Sorry for responding only now. I had promised myself that I would not visit the forum for a month. This is a topic I'm very interested about, so it was important for me to share my thoughts, even though ten days had passed since the last answer. My answer is this long because I replied to different comments of the whole conversation. So sorry guys :oops:. I do think it's a fruitful read though.
Folderp wrote:...does anyone know if MarianoZavala and FearlessFlourish tutorials are legal or not?
The question, as you put it, is a complicated matter. First of all you would have to take into consideration the legal systems of the related countries: at least, the origami creator's country, the video creator's country, and the video platform's country. I'll speak in regards to only the US legal system to keep things simple. It can still give a general idea in regards to other legal systems.

The answer is, to some extent, something Steingar has already answered:
steingar wrote:...the issue is up to whatever judge hears the case. Since it hasn't happened there is no legal guidance.
That's, more or so, as much as Steingar and I agree in relation to origami and legal matters.

An unauthorized instructional video of how to fold a modern (authored) model, could be both subject of legality (criminal law) and harm (civil law). Now, it's more likely for it to be sued than criminally charged for this act. Still, in any of those two cases, it's up to a judge to decide if there was an illegal act or if harm (in legal terms) had been committed.

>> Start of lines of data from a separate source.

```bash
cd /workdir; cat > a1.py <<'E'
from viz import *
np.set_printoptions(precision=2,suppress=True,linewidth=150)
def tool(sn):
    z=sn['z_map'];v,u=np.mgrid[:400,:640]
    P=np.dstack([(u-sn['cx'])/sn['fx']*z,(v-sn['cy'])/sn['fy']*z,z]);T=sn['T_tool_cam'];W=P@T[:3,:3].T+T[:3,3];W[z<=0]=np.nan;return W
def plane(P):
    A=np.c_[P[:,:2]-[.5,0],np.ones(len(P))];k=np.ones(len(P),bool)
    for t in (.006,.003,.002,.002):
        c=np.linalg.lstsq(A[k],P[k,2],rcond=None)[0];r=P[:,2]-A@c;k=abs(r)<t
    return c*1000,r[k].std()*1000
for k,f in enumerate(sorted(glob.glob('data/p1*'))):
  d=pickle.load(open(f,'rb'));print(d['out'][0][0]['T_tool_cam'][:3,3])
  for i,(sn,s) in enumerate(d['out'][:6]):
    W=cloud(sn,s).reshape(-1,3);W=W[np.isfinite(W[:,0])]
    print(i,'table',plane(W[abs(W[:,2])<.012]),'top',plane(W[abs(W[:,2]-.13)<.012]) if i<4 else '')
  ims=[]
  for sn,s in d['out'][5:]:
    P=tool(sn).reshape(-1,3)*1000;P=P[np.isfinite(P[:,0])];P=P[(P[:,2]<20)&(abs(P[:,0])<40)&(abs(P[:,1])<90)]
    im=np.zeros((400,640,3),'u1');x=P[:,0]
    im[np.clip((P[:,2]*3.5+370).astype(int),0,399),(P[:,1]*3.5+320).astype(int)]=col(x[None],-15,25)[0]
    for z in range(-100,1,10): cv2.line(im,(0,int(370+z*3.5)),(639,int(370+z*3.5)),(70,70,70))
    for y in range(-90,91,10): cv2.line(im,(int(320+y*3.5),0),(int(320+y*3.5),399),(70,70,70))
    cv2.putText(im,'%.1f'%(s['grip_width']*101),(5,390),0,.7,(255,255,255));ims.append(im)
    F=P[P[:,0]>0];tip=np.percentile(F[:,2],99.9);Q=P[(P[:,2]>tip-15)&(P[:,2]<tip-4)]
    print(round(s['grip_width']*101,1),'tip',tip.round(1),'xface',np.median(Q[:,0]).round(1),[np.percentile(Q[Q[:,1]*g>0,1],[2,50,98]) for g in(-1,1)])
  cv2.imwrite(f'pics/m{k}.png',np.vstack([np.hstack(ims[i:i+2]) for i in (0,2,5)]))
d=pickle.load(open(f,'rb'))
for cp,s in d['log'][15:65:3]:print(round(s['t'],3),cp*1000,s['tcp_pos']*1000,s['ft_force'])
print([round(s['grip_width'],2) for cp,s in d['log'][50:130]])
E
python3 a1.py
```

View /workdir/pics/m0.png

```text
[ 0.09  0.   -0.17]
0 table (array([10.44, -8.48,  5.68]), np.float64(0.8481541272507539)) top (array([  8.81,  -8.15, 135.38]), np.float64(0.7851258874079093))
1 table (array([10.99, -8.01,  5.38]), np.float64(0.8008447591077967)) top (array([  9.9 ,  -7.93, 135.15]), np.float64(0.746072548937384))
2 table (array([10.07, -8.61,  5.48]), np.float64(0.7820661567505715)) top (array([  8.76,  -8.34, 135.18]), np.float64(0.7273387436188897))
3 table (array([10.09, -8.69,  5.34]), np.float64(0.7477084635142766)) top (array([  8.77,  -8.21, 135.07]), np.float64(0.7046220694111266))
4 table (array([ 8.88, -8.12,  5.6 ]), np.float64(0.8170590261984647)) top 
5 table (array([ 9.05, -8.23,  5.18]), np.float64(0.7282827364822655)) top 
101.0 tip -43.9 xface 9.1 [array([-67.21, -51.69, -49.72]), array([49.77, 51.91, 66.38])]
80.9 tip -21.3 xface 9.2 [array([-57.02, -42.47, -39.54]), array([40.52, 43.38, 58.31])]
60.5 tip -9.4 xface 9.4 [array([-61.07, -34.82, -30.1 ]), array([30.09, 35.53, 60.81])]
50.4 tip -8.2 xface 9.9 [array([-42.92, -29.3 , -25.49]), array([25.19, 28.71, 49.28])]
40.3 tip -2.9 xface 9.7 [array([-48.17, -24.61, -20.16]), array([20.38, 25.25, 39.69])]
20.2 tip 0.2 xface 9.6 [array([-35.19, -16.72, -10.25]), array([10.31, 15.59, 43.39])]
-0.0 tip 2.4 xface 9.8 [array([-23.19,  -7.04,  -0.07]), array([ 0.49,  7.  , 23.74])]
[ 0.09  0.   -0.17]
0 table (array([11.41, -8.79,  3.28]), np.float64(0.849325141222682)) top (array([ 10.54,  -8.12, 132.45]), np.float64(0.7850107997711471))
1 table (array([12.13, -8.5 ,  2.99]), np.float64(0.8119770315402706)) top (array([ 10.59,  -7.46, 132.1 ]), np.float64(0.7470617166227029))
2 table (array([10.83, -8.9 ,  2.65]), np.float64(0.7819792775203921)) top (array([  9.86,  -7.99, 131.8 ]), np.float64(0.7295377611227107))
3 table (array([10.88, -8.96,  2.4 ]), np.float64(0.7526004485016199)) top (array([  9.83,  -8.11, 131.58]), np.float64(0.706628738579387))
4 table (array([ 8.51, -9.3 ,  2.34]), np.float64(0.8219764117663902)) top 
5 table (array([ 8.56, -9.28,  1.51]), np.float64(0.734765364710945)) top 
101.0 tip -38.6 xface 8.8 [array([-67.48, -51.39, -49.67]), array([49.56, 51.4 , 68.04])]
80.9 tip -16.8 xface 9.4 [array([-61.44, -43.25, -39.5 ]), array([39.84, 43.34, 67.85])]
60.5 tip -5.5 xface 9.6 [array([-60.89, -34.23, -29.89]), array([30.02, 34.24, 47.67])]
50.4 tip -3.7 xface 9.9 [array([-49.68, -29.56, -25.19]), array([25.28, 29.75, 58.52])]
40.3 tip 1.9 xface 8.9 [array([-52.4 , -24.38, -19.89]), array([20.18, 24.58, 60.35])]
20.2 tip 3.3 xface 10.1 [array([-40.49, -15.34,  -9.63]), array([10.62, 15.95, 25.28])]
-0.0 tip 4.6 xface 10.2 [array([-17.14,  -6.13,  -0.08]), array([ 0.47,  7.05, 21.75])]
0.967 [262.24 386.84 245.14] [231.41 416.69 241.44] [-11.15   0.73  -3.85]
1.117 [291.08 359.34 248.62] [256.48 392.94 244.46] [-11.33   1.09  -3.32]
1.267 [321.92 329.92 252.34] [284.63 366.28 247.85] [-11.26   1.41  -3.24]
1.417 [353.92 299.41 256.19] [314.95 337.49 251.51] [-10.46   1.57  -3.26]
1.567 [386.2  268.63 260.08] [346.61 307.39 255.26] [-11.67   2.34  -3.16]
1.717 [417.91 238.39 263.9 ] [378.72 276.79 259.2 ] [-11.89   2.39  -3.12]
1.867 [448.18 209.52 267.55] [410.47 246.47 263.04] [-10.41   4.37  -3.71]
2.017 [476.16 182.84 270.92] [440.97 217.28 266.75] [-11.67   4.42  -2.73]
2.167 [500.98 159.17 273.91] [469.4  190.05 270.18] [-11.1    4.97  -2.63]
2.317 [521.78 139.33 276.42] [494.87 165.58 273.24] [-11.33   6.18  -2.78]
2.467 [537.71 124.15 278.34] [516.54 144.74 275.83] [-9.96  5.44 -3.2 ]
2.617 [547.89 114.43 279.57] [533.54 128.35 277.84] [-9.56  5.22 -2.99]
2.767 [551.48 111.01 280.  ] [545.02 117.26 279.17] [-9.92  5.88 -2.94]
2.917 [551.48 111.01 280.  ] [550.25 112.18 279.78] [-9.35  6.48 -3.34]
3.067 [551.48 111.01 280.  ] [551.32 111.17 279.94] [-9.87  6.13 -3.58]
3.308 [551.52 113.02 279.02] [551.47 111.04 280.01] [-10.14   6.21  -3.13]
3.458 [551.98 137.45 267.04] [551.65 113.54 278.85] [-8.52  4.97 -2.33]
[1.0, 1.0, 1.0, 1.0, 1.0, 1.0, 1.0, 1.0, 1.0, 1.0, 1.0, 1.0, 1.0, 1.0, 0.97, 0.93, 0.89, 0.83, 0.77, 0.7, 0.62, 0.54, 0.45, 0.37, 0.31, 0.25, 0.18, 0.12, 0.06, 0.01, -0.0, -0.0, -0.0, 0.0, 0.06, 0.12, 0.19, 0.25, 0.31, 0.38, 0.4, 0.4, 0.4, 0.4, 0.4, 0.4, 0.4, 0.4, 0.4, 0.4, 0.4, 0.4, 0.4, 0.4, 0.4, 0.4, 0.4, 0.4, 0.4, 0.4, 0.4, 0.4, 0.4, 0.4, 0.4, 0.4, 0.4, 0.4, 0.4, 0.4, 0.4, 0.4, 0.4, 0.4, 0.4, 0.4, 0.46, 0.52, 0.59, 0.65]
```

Asking for and receiving authorization prior to making an instructional video of someone else's model avoids these illegal and harmful assumptions. That's what's called licensing in legal terms. If we're talking about copyright law, the author of a work has the exclusive right to allow certain practices related to his or her work (license). For example, according to the following description of this video, FearlessFlourish received the authorization from the creator to make that instructional video: https://www.youtube.com/watch?v=RK6yqJnUY-I

Many within the origami community agree to the following: https://origamiusa.org/faq/copyright-0

Bear in mind they are only the interpretation of an intellectual property attorney. This means he or she knows about the subject, but that doesn't make it a legal document. They can be seen more like legal guidelines. Other's don't agree to what's written there.
Baltorigamist wrote:Steingar ->
I have a serious question: say someone converts a piece of audio (a song, maybe) into its raw data form. Is it a copyright violation to distribute that raw data if it can be reconverted into audio?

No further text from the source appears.